Lyons answers his critics

  It's difficult to respond to such off-issue, personal attacks and the chest-thumpings of Idaho nationalism as Peterson's (HCN, 5/25/98) and Medberry's (HCN, 4/13/98) - weak and flaccid as they are, full of red herrings and other beneath-the-belt cow droppings - but my point remains: Idaho doesn't work for the poor, for persons of color, or really for the average citizen, who should expect more from his or her political leaders. In fact, the state is so far removed from reality that it may have actually seceded from the union.

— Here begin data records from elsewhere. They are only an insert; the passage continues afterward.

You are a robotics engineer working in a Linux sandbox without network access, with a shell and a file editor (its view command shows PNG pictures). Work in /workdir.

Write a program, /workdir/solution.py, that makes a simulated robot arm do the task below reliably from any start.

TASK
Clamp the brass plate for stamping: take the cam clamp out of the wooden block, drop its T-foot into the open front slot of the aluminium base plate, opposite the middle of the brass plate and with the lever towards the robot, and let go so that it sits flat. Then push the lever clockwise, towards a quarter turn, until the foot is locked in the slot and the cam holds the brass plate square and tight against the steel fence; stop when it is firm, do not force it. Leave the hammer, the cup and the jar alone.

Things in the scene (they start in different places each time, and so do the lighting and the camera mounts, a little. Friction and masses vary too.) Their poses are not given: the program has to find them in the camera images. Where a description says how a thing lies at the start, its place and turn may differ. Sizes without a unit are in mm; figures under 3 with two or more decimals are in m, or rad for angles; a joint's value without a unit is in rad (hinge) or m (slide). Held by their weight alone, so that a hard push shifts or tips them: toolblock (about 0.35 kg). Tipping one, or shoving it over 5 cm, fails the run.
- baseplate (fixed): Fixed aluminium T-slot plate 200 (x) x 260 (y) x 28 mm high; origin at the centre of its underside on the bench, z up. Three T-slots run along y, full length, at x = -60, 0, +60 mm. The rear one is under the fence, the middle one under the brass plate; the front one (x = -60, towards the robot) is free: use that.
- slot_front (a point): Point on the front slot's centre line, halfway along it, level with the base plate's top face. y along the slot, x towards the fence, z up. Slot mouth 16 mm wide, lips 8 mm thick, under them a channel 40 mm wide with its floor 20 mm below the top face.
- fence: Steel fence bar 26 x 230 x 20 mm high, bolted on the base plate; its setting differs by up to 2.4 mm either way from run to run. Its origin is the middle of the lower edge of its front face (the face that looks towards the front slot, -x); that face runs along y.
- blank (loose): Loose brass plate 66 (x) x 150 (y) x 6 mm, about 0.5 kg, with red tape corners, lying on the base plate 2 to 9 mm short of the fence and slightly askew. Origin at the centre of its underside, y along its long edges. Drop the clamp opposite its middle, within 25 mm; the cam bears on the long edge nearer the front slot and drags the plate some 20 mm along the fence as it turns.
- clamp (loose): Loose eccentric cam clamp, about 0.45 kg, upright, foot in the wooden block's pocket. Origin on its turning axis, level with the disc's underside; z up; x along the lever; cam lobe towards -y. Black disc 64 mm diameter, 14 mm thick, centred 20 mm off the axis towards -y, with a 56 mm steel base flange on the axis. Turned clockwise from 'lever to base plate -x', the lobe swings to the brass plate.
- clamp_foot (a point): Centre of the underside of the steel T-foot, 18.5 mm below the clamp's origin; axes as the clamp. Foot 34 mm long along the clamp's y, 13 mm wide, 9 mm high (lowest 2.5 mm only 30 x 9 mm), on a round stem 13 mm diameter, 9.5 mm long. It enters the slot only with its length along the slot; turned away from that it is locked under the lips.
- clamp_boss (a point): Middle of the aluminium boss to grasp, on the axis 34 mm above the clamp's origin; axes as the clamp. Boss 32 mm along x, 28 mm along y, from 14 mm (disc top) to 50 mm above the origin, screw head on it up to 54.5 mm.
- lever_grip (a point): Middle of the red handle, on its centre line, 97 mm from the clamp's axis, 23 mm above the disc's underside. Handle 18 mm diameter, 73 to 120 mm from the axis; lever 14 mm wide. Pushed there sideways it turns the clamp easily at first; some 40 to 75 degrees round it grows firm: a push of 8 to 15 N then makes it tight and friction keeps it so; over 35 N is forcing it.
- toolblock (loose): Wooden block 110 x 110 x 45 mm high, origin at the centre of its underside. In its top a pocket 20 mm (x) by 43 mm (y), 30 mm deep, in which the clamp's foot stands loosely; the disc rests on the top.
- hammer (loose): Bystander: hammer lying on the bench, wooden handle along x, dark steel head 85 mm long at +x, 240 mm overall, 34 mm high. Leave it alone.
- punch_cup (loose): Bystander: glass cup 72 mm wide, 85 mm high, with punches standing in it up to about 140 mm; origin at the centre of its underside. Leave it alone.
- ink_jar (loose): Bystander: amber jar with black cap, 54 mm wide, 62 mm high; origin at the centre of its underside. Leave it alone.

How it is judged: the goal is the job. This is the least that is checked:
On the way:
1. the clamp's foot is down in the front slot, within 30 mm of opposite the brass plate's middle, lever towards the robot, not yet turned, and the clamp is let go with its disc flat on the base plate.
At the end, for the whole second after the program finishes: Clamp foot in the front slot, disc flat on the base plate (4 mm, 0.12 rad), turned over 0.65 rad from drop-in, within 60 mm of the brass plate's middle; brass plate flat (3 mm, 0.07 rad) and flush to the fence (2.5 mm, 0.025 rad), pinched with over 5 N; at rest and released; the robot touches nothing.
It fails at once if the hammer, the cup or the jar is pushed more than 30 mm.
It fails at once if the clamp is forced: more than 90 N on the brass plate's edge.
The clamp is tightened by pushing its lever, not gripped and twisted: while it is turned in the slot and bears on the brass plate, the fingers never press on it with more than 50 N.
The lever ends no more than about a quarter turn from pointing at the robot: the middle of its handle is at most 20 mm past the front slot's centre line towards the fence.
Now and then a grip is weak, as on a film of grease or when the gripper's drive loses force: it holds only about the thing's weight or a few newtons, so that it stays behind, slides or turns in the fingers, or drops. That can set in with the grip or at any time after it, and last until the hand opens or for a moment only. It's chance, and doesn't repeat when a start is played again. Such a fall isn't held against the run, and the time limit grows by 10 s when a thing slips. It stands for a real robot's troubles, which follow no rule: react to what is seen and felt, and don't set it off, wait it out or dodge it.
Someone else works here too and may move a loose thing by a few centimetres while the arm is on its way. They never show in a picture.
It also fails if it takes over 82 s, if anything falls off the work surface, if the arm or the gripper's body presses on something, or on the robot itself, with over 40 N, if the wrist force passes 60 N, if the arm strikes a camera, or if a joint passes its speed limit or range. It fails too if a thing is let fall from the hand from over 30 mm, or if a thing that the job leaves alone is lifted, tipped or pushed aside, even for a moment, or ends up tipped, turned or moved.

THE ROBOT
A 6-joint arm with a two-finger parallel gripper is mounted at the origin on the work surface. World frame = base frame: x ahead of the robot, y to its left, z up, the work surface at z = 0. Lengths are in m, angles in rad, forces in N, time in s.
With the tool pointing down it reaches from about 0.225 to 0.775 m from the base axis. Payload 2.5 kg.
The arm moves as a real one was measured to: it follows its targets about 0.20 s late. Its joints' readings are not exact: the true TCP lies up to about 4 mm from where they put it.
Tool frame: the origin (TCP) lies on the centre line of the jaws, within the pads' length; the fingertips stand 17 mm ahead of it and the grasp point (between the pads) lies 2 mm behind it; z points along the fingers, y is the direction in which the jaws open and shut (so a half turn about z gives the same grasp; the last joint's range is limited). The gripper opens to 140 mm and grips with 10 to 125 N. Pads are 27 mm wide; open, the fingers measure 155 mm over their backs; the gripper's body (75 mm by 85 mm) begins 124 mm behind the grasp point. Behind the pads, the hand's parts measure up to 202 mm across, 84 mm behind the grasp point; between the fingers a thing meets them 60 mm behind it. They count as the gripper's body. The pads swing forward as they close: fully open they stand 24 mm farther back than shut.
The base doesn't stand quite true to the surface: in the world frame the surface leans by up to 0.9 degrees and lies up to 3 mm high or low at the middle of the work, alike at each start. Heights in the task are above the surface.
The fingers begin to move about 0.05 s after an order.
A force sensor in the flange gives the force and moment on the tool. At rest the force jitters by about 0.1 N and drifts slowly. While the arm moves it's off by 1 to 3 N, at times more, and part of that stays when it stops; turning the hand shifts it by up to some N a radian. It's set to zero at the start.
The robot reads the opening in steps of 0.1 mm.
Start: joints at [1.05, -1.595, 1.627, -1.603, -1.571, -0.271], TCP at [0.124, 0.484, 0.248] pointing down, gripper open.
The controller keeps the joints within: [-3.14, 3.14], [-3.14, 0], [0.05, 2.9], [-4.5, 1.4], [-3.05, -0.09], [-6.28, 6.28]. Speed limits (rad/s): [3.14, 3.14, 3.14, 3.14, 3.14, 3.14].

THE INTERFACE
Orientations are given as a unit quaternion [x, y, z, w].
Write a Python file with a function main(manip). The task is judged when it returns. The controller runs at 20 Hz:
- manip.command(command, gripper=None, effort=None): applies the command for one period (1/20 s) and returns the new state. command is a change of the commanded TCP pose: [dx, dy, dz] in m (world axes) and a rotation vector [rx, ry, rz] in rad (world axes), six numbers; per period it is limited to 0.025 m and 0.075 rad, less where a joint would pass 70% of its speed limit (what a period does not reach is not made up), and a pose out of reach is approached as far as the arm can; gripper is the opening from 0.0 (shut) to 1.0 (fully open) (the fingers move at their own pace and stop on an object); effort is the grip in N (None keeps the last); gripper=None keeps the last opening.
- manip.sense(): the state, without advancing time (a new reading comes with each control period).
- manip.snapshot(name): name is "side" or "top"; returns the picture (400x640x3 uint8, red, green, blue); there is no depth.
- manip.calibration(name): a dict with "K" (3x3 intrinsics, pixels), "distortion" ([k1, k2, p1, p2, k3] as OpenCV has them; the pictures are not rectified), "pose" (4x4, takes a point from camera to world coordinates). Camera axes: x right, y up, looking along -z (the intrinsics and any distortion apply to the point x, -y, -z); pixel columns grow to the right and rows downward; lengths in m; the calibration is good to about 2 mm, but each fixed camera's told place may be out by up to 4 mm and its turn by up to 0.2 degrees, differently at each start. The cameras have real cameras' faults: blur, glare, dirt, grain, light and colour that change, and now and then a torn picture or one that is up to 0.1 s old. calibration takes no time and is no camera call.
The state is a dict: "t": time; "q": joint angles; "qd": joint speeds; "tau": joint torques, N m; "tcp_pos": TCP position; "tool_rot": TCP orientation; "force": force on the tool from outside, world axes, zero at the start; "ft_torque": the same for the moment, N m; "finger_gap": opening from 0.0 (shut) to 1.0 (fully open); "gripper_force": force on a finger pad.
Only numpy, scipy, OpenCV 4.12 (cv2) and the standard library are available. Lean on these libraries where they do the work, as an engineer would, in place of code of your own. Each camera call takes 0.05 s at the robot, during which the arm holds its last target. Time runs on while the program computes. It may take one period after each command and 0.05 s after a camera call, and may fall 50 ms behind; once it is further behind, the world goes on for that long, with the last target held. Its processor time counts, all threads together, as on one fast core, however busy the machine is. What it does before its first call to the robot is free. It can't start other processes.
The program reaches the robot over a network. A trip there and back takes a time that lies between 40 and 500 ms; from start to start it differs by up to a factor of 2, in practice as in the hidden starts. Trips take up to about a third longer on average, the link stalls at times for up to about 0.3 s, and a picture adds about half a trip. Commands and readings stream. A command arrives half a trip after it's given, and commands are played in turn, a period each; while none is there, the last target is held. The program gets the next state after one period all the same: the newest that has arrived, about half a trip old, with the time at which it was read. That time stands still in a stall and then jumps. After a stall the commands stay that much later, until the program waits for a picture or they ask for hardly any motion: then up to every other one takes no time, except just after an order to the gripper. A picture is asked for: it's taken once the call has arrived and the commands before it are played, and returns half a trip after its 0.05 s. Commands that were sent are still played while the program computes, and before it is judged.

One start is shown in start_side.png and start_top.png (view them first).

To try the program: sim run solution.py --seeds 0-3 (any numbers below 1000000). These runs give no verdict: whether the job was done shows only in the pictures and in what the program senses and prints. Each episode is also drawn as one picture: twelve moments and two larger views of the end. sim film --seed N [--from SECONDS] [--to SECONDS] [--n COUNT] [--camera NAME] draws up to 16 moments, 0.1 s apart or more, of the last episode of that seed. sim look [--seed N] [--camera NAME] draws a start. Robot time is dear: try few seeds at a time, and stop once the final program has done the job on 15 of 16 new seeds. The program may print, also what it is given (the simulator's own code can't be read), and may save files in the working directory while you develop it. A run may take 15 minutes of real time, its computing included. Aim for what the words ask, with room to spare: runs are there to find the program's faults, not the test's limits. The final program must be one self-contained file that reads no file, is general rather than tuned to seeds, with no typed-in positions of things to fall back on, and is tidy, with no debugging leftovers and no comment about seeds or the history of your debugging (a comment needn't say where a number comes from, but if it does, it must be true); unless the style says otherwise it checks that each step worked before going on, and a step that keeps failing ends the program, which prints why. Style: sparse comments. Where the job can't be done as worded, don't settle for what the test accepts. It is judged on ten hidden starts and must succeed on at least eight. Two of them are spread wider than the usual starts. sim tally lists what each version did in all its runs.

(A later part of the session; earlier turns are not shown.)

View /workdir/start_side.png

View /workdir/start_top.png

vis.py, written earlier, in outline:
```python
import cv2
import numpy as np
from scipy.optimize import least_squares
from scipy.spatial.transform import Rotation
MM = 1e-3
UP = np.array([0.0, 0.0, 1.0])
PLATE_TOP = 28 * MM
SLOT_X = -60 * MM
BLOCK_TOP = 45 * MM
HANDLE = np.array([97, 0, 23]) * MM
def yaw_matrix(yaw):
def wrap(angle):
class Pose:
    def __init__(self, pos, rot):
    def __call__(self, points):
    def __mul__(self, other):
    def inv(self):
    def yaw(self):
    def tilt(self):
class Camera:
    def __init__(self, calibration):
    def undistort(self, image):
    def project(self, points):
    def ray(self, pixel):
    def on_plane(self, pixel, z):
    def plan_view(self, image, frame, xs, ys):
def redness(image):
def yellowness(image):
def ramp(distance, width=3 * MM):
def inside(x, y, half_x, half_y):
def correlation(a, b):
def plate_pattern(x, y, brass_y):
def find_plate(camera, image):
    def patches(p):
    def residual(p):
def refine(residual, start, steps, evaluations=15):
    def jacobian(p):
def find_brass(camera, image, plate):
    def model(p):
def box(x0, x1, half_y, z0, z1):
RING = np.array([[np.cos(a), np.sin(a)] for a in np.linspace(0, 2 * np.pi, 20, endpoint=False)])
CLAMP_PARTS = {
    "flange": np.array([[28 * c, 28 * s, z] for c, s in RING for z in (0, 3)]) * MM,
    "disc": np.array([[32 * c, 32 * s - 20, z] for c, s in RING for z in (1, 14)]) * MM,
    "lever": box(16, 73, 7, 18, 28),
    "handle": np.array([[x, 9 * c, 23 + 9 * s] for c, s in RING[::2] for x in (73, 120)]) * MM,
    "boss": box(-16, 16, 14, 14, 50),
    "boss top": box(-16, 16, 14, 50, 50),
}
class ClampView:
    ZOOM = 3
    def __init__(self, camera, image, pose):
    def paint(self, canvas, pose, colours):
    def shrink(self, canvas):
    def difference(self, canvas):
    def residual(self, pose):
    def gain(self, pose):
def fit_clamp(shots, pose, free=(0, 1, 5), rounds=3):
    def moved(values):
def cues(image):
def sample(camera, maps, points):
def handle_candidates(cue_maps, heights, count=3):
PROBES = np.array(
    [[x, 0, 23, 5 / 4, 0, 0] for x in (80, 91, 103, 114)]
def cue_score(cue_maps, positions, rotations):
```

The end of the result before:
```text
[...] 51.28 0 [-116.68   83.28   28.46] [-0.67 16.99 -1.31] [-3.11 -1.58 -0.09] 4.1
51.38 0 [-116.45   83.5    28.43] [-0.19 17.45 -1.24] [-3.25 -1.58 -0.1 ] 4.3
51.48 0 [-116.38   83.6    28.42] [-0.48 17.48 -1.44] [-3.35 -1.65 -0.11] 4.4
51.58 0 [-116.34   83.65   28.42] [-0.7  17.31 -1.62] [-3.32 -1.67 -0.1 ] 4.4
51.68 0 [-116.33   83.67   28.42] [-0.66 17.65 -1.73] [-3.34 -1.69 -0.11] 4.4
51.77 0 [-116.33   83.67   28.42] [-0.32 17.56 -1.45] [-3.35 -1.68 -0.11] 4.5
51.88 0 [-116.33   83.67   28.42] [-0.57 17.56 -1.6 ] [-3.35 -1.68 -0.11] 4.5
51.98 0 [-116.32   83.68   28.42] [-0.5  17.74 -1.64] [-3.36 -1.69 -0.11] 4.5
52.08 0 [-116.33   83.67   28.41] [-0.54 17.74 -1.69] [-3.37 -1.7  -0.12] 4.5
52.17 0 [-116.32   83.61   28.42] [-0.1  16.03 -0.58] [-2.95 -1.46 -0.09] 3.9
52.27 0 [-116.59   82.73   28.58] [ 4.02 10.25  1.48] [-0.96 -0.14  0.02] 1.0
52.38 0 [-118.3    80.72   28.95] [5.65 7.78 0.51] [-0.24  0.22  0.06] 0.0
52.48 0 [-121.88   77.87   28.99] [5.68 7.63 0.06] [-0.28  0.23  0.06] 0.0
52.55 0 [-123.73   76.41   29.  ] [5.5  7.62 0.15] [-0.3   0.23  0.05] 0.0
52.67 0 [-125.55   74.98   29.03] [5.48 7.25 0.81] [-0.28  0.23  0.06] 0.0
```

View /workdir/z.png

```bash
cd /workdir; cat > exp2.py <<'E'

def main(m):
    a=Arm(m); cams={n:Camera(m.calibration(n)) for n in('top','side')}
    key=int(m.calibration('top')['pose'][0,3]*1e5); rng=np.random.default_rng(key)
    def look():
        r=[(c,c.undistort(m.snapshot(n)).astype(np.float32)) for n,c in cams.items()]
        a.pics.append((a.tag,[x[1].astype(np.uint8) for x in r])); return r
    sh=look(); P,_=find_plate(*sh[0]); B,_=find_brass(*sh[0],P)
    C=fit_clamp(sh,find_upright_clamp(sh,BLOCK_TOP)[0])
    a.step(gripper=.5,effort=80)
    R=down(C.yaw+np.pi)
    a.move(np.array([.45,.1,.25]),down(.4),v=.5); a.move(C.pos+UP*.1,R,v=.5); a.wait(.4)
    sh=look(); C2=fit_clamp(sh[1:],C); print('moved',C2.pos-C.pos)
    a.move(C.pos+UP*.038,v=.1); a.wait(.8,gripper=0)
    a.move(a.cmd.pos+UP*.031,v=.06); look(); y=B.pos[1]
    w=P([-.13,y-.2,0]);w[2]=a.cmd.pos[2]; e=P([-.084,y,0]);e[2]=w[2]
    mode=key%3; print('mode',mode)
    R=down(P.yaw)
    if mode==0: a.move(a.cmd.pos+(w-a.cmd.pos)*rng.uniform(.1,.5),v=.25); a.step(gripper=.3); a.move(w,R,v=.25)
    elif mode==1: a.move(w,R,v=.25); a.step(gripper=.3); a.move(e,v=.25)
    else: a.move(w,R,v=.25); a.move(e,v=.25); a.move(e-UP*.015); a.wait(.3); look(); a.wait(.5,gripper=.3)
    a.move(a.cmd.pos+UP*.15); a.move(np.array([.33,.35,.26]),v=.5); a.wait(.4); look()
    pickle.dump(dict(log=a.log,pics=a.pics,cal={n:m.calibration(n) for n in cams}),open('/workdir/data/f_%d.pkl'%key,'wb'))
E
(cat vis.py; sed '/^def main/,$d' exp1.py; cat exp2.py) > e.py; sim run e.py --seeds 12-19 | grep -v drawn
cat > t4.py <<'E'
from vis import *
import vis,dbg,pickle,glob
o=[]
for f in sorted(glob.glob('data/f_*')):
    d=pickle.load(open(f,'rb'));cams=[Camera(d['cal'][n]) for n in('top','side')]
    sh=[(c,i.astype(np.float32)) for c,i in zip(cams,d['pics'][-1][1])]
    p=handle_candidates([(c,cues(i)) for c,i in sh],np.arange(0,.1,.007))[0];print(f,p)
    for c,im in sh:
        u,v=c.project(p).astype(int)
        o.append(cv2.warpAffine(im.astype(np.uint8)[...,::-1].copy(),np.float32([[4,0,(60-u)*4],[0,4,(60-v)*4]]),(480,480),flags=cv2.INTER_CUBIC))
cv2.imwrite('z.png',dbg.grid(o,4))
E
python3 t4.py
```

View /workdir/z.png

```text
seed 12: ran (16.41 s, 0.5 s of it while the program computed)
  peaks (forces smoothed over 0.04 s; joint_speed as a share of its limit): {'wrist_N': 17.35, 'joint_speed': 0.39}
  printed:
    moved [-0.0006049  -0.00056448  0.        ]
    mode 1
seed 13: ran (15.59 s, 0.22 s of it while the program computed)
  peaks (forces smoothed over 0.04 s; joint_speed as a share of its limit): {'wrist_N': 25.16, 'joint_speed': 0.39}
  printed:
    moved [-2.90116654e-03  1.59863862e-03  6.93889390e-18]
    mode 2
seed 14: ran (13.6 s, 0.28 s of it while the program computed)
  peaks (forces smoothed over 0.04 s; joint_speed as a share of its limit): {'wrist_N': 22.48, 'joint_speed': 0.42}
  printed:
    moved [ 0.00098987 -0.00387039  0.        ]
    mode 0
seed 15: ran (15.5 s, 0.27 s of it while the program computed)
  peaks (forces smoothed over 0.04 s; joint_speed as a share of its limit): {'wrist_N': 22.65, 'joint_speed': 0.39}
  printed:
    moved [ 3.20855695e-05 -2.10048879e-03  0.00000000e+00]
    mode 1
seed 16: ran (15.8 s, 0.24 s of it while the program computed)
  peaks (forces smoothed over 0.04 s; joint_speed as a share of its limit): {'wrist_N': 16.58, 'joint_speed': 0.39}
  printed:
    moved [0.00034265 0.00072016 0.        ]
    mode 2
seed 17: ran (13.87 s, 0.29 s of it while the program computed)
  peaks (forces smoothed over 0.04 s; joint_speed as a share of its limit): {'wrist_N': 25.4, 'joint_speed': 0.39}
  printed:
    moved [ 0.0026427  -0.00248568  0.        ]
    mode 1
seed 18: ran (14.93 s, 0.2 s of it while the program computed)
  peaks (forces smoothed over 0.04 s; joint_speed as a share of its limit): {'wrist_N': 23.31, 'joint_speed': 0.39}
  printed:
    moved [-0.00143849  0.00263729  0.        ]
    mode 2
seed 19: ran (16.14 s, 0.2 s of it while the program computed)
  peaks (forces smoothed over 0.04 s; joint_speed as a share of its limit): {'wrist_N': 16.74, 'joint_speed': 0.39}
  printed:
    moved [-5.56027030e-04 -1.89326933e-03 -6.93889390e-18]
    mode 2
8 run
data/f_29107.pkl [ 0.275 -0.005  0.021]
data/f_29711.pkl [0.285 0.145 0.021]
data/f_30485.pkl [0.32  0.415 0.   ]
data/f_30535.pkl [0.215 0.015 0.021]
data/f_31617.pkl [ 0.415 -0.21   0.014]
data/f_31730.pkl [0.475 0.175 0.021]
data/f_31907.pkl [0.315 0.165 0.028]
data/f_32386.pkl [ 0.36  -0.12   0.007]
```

Tim Egan's New York Times article of April 16, which quotes from my essay, elaborates brilliantly on these points, and I've also received many letters and words of support - some from third-generation Idahoans, saying I didn't go far enough. Maybe I should have mentioned that Idaho leads the nation in rate of suicide, or that Helen Chenoweth just announced that Oliver North will appear at a Boise fund raiser on her behalf. I also failed to mention a University of Idaho study that surveyed more than 400 retirees that moved to Idaho in 1992-93. Twenty-five percent of those listed "racial/ethnic composition" as a reason for moving to Idaho. They were fleeing diversity and they chose Idaho. And then there's the 11.4 acres of roadless area that has been lost every hour for the past decade, ensuring the death of another form of diversity.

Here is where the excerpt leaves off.